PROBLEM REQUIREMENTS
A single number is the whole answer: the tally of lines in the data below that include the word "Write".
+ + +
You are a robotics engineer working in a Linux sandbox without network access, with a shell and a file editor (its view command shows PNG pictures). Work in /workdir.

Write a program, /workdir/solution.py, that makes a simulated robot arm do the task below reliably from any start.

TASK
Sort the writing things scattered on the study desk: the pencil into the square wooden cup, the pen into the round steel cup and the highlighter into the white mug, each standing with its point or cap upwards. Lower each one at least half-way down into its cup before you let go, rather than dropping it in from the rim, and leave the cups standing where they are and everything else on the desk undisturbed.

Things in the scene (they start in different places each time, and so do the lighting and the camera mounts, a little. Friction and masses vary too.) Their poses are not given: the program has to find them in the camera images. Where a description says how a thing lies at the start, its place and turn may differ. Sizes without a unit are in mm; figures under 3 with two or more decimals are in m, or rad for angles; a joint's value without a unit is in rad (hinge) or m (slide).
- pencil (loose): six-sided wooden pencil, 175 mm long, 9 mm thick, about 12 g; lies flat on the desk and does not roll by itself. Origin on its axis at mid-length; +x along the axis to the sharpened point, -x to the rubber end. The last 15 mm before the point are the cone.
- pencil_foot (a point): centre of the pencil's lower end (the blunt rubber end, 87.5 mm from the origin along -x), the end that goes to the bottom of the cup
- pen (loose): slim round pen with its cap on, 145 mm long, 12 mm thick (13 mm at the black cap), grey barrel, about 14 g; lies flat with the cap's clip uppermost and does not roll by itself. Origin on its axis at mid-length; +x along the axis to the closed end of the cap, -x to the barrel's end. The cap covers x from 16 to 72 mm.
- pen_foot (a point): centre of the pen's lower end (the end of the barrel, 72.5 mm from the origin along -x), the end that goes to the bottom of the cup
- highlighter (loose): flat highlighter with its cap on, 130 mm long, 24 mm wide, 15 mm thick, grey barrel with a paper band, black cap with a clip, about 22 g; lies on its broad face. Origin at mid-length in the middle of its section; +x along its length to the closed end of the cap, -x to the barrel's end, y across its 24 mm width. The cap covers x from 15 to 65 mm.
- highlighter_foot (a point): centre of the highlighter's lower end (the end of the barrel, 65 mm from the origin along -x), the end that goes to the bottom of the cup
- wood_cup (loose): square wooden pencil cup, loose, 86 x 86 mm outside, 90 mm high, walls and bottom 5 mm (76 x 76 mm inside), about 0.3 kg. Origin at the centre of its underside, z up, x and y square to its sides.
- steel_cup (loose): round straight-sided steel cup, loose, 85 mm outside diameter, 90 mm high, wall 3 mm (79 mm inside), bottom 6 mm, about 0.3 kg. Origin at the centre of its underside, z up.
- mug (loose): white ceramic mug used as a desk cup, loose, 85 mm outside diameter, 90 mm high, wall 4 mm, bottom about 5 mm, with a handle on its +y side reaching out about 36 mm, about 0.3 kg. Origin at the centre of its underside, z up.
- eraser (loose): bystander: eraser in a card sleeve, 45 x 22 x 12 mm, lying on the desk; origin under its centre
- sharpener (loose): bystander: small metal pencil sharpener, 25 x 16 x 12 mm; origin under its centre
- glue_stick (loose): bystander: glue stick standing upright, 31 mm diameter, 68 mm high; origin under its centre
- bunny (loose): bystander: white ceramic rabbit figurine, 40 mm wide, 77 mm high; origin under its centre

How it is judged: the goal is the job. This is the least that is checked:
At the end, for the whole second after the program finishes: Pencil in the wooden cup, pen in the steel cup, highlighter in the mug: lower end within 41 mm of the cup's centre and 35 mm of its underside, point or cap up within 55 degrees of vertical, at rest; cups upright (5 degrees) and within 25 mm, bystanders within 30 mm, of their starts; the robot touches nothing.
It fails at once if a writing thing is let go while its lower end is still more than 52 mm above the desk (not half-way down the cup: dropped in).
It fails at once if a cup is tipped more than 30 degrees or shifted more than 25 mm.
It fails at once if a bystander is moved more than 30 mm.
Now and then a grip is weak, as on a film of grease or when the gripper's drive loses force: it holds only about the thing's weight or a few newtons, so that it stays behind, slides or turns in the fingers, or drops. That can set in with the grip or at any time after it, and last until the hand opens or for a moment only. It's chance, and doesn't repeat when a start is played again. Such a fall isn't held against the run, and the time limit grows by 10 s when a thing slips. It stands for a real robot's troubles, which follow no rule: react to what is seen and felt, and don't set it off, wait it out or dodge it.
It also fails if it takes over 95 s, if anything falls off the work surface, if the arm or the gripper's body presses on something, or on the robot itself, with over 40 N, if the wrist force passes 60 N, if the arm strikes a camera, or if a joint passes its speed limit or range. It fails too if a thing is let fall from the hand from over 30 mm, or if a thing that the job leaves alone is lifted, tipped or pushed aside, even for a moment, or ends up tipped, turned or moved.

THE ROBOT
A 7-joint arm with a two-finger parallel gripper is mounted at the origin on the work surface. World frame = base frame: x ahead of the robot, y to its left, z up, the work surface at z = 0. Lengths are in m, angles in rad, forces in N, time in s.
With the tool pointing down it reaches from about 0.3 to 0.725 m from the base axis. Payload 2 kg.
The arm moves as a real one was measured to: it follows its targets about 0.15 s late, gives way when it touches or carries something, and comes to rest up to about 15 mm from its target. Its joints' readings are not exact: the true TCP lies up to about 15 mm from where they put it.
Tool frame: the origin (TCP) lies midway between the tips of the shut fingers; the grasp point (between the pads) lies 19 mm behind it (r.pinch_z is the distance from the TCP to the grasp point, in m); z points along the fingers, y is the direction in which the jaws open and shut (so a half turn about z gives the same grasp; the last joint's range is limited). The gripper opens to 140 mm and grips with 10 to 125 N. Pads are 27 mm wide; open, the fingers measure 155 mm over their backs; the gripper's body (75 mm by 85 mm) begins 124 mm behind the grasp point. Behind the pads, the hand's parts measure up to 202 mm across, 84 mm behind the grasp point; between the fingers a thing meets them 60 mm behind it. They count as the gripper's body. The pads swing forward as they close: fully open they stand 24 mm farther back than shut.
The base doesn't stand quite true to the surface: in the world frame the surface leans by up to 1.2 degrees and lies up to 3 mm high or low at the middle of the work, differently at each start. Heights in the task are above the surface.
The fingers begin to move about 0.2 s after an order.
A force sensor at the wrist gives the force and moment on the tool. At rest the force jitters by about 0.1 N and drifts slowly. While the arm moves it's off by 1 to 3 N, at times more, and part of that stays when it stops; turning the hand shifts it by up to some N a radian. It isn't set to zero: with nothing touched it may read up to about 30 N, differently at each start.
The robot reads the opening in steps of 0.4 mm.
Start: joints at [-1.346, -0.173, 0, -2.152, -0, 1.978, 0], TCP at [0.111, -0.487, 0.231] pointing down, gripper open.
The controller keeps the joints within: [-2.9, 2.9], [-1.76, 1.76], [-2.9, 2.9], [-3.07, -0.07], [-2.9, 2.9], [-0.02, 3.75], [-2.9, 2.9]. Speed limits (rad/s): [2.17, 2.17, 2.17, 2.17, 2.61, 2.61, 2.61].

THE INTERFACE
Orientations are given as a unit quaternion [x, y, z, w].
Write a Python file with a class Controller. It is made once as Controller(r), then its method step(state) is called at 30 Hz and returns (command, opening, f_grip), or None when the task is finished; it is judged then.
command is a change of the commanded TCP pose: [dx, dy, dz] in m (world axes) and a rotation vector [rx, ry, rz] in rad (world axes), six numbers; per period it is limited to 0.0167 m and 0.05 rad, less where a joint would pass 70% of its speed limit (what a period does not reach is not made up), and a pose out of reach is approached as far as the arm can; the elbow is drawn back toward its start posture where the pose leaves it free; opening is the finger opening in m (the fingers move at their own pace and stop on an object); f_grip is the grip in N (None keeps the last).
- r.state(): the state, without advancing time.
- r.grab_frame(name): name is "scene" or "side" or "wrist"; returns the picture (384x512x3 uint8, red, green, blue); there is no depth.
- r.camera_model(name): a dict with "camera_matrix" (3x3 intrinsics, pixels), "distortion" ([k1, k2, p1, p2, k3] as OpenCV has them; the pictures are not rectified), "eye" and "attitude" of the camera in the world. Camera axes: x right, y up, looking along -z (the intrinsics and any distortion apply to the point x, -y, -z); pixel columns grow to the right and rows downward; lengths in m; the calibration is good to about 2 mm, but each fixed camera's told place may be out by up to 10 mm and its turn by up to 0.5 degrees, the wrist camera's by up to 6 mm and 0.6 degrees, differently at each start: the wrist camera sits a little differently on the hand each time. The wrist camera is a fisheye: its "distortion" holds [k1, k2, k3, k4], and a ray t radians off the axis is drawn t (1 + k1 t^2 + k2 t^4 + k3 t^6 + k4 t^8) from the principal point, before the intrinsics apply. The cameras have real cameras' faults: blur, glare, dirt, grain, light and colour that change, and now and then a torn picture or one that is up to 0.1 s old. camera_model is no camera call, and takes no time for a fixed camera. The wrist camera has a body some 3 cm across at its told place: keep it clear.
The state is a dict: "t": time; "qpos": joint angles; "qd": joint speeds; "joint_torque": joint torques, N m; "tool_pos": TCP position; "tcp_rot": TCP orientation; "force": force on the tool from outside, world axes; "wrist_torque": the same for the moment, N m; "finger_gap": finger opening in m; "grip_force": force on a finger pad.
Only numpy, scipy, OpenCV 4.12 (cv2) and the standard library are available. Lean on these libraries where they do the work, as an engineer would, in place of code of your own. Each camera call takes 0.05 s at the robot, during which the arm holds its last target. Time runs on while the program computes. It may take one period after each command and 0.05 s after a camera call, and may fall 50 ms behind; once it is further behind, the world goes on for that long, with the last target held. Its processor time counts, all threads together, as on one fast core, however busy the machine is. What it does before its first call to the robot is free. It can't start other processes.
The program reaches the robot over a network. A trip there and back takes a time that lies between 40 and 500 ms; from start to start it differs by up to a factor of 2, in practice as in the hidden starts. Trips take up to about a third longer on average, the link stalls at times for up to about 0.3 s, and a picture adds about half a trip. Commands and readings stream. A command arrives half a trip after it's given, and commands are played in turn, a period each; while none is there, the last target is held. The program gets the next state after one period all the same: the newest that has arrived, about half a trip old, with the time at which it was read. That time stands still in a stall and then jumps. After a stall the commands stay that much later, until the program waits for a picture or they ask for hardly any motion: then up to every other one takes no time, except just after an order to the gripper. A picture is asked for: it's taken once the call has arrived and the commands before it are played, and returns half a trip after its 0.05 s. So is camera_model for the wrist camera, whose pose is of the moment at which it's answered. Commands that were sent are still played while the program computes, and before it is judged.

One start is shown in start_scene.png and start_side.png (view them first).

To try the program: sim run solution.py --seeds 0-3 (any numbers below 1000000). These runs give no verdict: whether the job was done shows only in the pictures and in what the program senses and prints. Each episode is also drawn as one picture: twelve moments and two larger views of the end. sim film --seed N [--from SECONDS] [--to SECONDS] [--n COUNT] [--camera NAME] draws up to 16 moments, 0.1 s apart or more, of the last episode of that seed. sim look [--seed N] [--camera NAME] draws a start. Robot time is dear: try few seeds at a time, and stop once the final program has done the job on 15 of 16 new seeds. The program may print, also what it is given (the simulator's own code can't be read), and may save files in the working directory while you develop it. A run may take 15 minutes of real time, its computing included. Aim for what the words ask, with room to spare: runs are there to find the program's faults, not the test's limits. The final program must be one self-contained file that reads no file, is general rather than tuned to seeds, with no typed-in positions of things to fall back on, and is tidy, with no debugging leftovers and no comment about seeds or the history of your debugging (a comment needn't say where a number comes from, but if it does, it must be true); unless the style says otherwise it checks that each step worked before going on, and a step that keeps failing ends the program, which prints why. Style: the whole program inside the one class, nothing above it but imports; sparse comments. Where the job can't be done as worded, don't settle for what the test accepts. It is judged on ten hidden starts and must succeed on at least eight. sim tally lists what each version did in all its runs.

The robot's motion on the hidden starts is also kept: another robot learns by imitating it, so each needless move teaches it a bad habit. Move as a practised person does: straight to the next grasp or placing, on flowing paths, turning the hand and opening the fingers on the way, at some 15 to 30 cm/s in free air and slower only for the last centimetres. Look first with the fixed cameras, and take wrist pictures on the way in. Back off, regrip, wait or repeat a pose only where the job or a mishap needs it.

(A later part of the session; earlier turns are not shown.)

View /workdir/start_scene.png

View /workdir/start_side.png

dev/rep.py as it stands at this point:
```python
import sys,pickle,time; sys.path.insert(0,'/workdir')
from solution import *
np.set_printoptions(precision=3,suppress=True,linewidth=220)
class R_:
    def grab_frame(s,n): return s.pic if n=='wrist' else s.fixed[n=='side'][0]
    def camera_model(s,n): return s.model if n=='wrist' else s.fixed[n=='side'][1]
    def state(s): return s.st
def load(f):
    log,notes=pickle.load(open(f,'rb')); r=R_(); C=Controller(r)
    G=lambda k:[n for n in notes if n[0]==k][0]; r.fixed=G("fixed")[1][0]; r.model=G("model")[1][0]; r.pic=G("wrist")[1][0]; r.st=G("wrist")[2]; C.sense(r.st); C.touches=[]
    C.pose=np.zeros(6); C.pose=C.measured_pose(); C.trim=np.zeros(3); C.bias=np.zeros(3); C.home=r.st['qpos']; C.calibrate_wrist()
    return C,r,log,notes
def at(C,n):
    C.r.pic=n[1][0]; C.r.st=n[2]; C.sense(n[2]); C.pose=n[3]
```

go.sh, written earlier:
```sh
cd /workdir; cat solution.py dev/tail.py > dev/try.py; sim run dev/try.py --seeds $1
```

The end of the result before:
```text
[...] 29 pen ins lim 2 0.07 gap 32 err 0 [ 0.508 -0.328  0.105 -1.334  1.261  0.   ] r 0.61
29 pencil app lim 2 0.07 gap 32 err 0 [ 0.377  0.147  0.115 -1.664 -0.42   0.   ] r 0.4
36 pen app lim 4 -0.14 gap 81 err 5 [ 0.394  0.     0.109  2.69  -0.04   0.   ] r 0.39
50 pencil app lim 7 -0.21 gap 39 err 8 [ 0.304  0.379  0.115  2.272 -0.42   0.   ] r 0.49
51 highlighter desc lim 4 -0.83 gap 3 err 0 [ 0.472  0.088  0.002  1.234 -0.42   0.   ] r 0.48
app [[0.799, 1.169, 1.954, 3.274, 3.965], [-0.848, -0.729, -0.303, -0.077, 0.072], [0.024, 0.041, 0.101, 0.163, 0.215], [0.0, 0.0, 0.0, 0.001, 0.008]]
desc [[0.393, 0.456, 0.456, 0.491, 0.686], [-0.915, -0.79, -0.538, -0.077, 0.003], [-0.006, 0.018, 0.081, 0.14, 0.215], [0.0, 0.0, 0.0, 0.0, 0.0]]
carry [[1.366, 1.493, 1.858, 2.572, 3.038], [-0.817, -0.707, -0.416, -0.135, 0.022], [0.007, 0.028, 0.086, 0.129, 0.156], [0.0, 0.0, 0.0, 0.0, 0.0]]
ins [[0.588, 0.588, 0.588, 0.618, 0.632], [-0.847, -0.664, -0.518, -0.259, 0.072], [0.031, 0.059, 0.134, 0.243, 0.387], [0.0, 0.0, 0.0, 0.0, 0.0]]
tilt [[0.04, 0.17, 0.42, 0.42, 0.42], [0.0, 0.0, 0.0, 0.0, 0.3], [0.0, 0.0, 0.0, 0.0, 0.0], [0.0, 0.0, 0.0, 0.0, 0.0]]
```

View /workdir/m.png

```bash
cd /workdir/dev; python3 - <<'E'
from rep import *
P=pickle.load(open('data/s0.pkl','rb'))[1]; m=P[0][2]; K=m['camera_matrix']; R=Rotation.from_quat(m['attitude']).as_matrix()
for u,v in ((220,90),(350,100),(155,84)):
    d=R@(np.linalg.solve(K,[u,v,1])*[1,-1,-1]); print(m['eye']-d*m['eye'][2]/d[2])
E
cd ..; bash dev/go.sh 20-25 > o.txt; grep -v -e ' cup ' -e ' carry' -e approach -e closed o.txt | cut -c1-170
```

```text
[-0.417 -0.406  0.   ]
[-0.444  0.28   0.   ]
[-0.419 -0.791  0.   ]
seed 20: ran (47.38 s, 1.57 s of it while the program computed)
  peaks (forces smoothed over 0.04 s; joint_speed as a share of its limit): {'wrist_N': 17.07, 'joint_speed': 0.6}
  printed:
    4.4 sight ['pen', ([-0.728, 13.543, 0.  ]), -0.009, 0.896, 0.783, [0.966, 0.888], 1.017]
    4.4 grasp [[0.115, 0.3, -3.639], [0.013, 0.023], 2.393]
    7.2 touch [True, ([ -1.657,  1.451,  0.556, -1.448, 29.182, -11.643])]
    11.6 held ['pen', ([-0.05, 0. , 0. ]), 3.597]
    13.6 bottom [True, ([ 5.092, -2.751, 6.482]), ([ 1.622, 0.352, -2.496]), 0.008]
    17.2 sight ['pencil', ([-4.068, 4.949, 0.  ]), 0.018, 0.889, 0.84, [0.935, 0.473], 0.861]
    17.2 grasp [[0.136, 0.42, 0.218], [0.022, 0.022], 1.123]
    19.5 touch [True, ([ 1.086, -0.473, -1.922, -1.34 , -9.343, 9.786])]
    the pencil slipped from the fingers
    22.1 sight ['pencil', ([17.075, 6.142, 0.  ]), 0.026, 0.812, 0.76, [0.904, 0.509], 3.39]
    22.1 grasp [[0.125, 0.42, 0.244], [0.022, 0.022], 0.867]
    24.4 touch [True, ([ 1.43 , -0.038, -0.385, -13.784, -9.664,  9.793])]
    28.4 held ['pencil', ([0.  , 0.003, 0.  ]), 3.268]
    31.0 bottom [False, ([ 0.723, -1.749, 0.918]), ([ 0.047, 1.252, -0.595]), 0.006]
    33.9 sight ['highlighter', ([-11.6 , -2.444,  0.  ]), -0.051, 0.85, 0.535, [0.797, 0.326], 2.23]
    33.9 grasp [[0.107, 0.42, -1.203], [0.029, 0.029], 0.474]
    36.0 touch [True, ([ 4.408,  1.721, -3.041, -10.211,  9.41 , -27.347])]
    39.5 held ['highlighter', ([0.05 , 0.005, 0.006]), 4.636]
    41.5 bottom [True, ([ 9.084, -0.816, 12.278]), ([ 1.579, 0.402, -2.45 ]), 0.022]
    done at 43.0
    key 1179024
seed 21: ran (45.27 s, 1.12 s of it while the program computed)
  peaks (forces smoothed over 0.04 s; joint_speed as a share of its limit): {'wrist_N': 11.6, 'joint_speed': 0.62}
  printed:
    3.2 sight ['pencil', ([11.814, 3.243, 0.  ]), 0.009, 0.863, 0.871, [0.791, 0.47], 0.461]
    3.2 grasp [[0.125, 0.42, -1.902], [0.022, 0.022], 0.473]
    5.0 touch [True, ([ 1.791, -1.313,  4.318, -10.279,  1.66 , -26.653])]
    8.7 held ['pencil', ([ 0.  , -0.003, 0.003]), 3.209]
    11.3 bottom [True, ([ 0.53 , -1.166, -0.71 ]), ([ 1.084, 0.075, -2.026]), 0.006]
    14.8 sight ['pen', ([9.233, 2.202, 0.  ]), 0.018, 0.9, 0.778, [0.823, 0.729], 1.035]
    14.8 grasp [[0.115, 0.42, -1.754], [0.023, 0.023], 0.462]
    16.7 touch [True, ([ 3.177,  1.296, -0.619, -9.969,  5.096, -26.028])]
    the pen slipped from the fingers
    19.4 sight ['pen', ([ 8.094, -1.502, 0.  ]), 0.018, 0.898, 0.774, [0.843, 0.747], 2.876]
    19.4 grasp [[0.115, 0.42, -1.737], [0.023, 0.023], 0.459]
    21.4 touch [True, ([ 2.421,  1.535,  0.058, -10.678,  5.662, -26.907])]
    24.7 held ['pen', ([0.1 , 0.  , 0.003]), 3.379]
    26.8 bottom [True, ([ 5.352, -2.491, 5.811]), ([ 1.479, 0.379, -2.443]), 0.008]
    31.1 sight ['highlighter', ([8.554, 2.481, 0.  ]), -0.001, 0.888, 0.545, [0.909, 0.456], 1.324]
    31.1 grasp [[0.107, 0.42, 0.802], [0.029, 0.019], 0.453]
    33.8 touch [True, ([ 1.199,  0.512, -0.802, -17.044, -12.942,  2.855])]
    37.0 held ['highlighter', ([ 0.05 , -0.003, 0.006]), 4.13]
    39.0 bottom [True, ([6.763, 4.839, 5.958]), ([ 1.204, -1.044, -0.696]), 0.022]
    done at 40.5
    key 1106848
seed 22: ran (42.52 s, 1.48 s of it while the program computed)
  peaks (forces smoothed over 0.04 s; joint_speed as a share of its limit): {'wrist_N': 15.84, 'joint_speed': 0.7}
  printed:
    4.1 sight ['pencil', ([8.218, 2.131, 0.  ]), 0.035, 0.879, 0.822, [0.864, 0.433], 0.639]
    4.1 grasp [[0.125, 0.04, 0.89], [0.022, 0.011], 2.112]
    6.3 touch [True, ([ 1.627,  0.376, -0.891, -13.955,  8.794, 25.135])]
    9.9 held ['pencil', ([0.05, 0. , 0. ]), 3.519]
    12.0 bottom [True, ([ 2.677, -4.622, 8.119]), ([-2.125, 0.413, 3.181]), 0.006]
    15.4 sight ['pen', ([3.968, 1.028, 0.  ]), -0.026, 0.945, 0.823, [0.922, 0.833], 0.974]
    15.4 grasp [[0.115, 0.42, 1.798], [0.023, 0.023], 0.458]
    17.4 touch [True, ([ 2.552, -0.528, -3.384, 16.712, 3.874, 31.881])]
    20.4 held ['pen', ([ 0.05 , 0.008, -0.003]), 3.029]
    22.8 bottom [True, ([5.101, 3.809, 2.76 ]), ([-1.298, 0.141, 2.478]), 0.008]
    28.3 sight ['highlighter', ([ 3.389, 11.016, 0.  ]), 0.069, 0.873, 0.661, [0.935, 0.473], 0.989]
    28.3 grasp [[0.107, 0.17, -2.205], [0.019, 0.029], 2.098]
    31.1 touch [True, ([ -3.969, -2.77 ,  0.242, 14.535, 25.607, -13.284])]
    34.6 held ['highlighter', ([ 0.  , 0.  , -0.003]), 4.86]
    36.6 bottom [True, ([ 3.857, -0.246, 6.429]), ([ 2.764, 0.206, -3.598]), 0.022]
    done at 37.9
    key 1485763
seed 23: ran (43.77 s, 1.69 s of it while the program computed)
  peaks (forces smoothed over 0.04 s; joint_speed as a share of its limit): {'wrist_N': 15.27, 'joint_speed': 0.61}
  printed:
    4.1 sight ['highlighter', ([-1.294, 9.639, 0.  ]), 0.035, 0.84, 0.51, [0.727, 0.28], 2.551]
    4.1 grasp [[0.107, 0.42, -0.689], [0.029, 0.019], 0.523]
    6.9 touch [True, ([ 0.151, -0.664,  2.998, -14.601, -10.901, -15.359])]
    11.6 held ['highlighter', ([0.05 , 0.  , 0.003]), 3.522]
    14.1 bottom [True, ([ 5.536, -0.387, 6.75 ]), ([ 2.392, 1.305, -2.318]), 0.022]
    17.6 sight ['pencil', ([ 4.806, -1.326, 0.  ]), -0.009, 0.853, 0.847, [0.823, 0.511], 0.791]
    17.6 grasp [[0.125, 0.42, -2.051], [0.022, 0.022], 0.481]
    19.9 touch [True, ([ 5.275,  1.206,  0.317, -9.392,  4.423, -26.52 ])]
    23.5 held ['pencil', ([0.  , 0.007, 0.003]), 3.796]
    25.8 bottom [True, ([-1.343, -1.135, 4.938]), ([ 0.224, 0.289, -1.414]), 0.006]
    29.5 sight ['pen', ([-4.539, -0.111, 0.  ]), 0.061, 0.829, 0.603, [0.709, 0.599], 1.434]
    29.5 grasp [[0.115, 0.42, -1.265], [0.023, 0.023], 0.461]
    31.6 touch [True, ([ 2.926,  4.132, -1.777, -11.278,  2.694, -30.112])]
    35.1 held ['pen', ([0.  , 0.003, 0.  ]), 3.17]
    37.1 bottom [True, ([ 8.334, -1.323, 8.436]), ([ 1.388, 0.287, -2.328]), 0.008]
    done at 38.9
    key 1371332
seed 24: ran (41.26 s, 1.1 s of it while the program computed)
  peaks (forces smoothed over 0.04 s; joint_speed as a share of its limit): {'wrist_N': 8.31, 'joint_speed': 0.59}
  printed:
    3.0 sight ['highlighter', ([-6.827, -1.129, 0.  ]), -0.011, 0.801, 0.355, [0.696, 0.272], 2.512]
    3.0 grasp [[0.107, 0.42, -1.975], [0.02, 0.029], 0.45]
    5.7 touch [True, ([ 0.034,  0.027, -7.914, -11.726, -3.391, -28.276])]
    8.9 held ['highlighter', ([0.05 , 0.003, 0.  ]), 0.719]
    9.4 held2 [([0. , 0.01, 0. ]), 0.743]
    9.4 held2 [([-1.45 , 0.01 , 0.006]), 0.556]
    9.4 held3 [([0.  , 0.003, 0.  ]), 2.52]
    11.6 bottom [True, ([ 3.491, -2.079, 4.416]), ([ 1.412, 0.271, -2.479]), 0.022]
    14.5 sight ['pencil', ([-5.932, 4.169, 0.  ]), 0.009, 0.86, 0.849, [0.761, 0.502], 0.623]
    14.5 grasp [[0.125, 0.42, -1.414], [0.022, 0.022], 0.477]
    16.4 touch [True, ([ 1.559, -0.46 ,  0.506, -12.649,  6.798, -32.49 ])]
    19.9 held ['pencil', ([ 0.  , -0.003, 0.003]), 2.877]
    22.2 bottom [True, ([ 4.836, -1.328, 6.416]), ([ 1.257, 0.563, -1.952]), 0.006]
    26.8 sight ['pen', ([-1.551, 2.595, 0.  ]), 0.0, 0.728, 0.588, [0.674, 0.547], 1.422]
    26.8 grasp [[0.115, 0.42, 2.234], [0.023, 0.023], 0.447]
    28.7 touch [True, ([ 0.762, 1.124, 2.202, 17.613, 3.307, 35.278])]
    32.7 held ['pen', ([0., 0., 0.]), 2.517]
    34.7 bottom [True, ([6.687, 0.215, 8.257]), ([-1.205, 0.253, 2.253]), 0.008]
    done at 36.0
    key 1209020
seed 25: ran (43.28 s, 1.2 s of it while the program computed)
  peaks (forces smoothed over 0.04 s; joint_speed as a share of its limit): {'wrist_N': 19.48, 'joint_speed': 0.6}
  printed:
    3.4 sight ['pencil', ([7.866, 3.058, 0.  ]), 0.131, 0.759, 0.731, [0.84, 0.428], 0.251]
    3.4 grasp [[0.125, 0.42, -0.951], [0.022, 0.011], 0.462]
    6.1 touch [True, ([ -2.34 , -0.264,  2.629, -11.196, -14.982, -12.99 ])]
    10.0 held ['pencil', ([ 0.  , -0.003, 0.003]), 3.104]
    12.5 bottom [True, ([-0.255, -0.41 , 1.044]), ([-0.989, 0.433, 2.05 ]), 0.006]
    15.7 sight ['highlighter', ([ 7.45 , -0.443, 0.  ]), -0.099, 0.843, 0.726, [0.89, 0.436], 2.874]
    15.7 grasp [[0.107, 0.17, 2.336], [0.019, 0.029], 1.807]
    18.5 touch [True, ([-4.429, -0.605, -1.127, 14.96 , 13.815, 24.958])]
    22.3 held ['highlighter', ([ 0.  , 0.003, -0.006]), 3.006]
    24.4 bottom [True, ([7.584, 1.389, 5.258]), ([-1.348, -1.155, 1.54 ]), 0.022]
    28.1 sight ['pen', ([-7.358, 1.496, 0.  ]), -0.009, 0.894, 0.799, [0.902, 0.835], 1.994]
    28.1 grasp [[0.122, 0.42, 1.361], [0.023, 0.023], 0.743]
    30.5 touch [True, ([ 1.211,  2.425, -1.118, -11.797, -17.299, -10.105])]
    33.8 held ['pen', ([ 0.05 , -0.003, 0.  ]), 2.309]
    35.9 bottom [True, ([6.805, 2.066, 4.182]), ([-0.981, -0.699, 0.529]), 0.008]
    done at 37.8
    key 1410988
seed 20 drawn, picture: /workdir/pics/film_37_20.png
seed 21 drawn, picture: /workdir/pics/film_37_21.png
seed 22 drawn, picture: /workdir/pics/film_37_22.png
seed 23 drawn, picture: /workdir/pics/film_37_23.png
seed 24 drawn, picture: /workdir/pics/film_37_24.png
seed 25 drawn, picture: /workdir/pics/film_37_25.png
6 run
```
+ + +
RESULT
2